A Fresh Asian Salad

This title is not metaphorical or oblique, but the name of a recipe a friend sent; she found it in a magazine from the supermarket check-out lane, but I don't remember which one. I was interested in it for the rather simple approach to the "Vietnamese Dipping Sauce", which I perennially enjoy at our local Noodle House, and have been fascinated by ever since I realized that the central ingredient and flavor must be the mysterious fish sauce. I had looked at dipping sauce recipes before and always found them unnecessarily complicated, but I never had the energy to figure out how they might be simplified. However, she also tells me that her family enjoys the salad quite a bit.

Vietnamese Dipping Sauce (Nuoc Cham)

3 lg cloves garlic, minced
1 hot red chile, thinly sliced
1 cup water
1/2 cup fish sauce
1/2 cup red wine vinegar
1/2 cup granulated sugar

Stir all the ingredients in a medium bowl. Set aside.

Vietnamese Noodle Salad with Pork Patties (Bun Cha)

8 or 9 ounces rice vermicelli noodles (thin rice sticks)
Kosher salt
1/2 cup very thin carrot strips (julienne)
1/2 cup very thin daikon radish or jicama strips (julienne)
3 t granulated sugar
1 t red wine vinegar
Vietnamese dipping sauce
1 lb ground pork (coarsely ground pork butt)
4 large scallions, thinly sliced
1 1/2 t fish sauce
Freshly ground black pepper
6 large leaves romaine lettuce, torn into bite-size pieces
1 cup roughly chopped fresh mint
1 cup roughly chopped fresh cilantro

Soak the rice vermicelli in a large bowl of warm water for 15 minutes. Meanwhile, bring about 2 quarts water and 1 teaspoon kosher salt to a boil in a large saucepan over high heat. Drain the noodles and add them to the boiling water, stirring with chopsticks to gently separate the strands. When the water returns to a boil, drain the noodles in a colander. Put the noodles on a platter and fluff them with chopsticks. Set aside until cool, at least 30 minutes and up to 2 hours.

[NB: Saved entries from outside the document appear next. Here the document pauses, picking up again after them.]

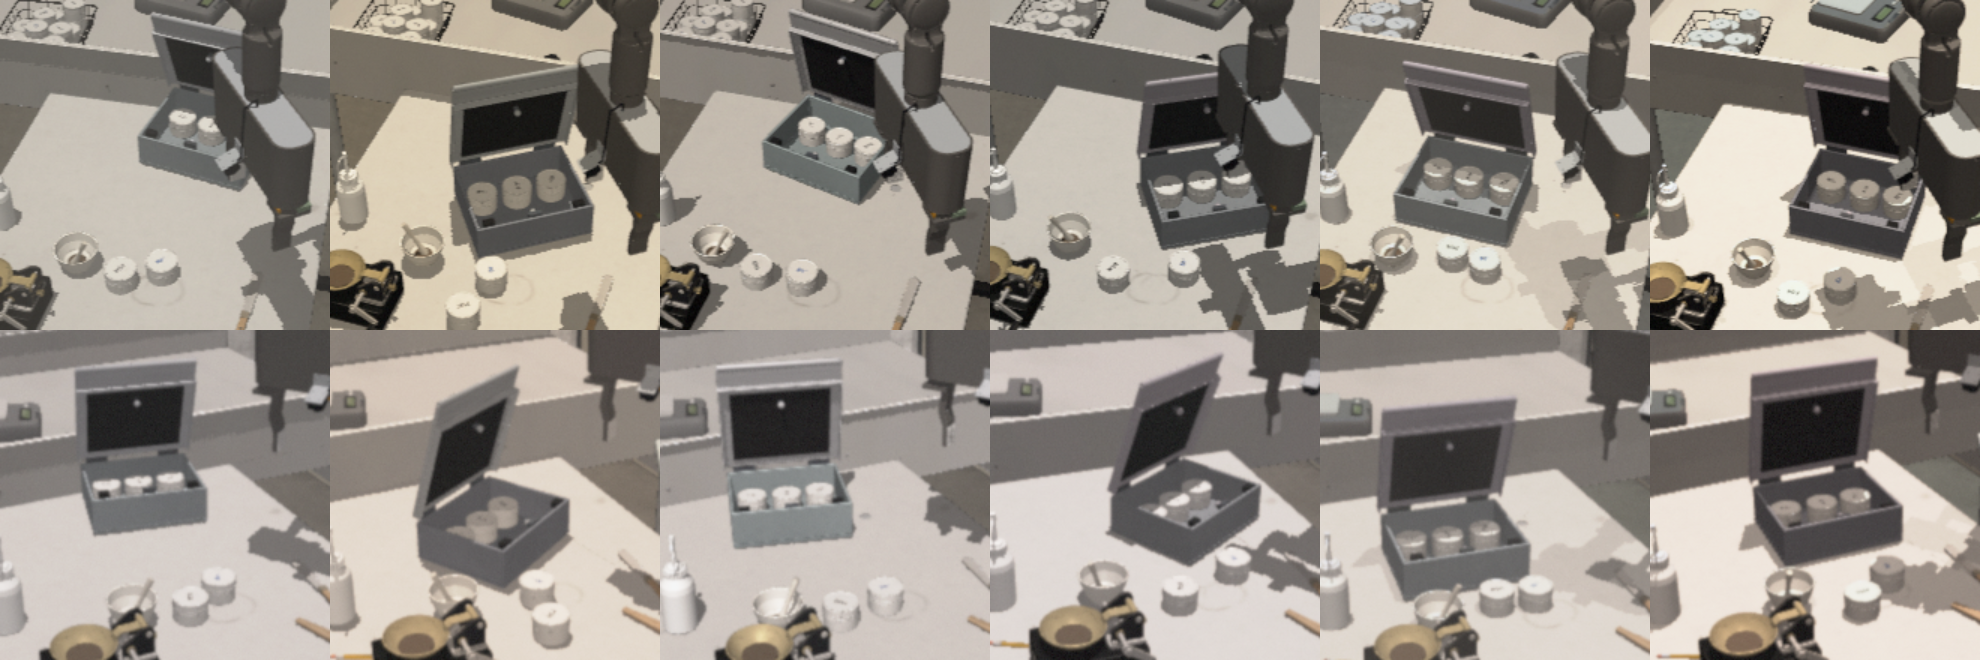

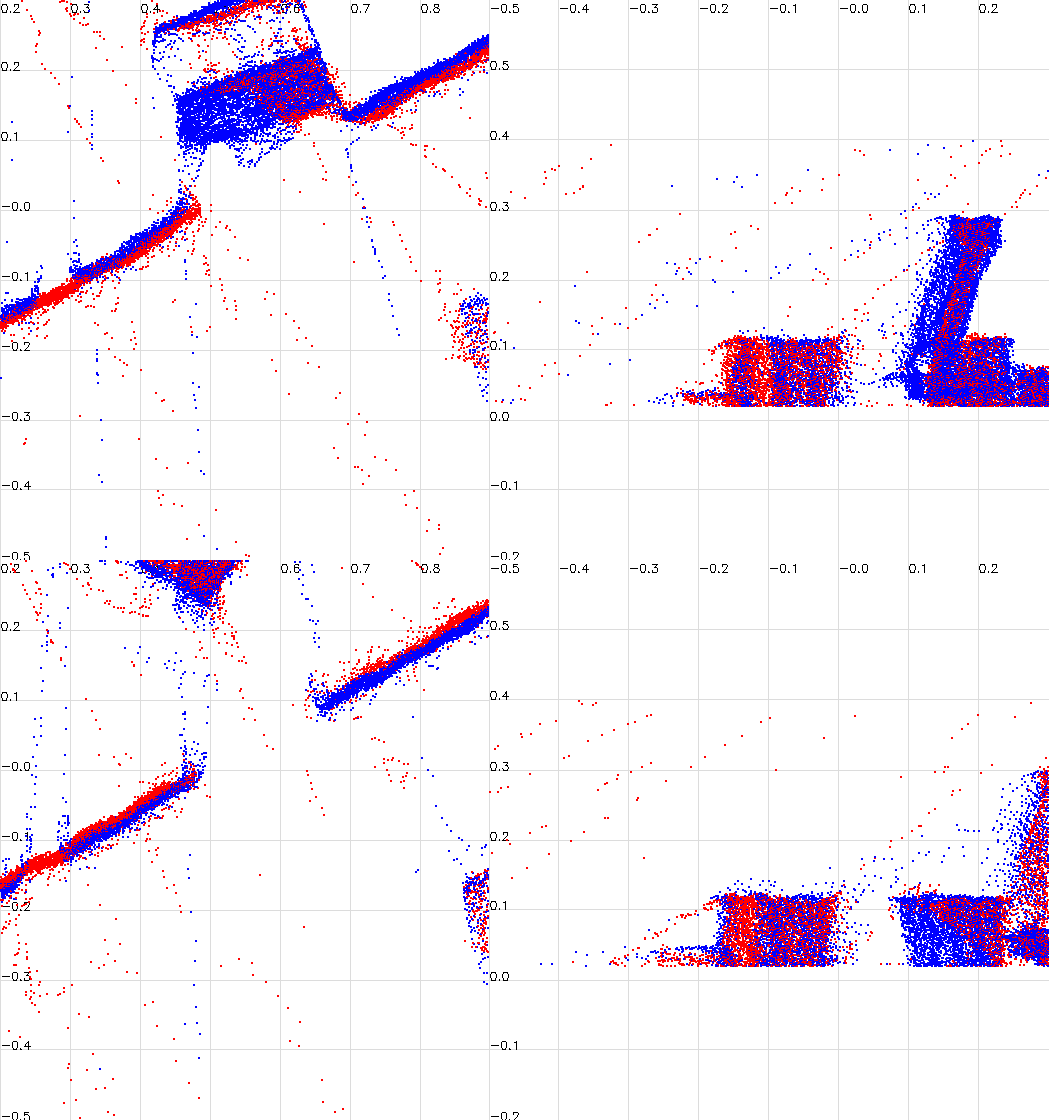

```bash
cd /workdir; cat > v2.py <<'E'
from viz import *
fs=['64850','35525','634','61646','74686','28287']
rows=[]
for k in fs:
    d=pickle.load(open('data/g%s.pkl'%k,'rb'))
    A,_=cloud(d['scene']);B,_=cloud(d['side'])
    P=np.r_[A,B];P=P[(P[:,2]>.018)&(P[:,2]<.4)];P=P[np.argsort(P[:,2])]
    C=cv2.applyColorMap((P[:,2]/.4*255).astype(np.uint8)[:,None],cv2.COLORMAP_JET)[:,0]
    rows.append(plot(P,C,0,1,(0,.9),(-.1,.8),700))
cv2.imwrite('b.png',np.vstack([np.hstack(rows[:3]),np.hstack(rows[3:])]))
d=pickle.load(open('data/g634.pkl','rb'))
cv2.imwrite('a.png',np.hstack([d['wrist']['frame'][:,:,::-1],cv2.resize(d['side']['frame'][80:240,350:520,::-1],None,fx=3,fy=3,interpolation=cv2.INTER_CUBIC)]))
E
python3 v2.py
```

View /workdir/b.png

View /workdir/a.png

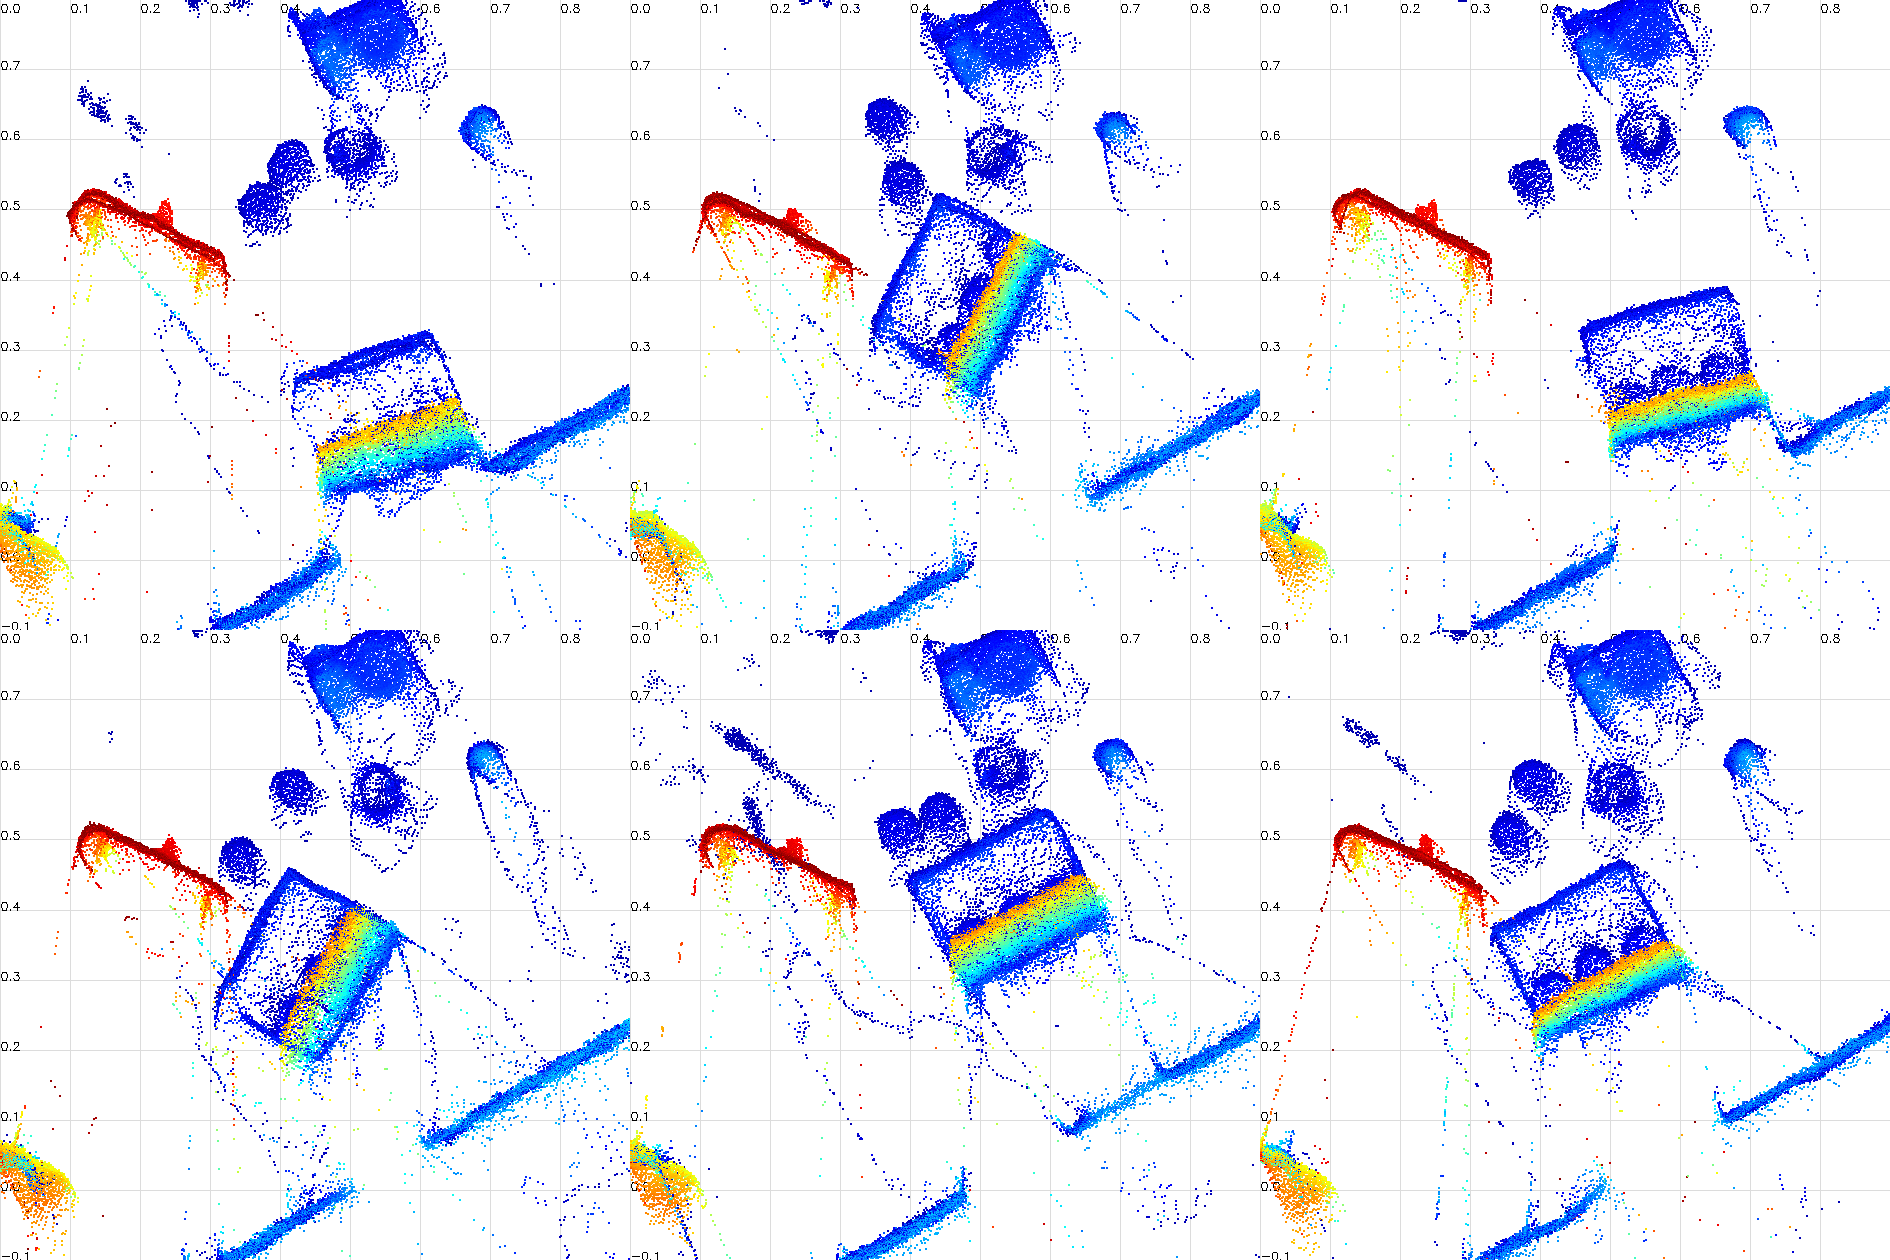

Put the carrots and daikon or jicama in a colander. Sprinkle on 1 teaspoon of the sugar, the vinegar, and 1/4 teaspoon kosher salt and mix well. Let the colander sit in the sink for 10 minutes, and then gently squeeze the vegetables to get rid of the liquid. Add the vegetables to the bowl of dipping sauce.

Put the meat in a bowl. Add the scallions, the remaining 2 teaspoons sugar, the fish sauce, 1/8 teaspoon kosher salt, and 1/8 teaspoon pepper and mix gently with your hands. Shape the meat into small patties about 2 inches wide and 3/4 inch thick; you should have ten patties.

Grill the patties over a medium-hot gas or charcoal grill, until they're well browned outside and cooked through but still moist inside, 8 to 10 minutes on a grill; 15 minutes on a grill pan. Add the cooked patties, still warm, to the bowl of sauce and vegetables and let sit for 5 to 10 minutes before serving.

Serve the noodles on the platter, along with the lettuce, mint, and cilantro. Remove the pork patties from the sauce and put them on a different platter. Give everyone a large bowl and let people serve themselves noodles, lettuce, and herbs, then top that with pork patties and a generous drizzle of the dipping sauce and vegetables in it. Toss gently.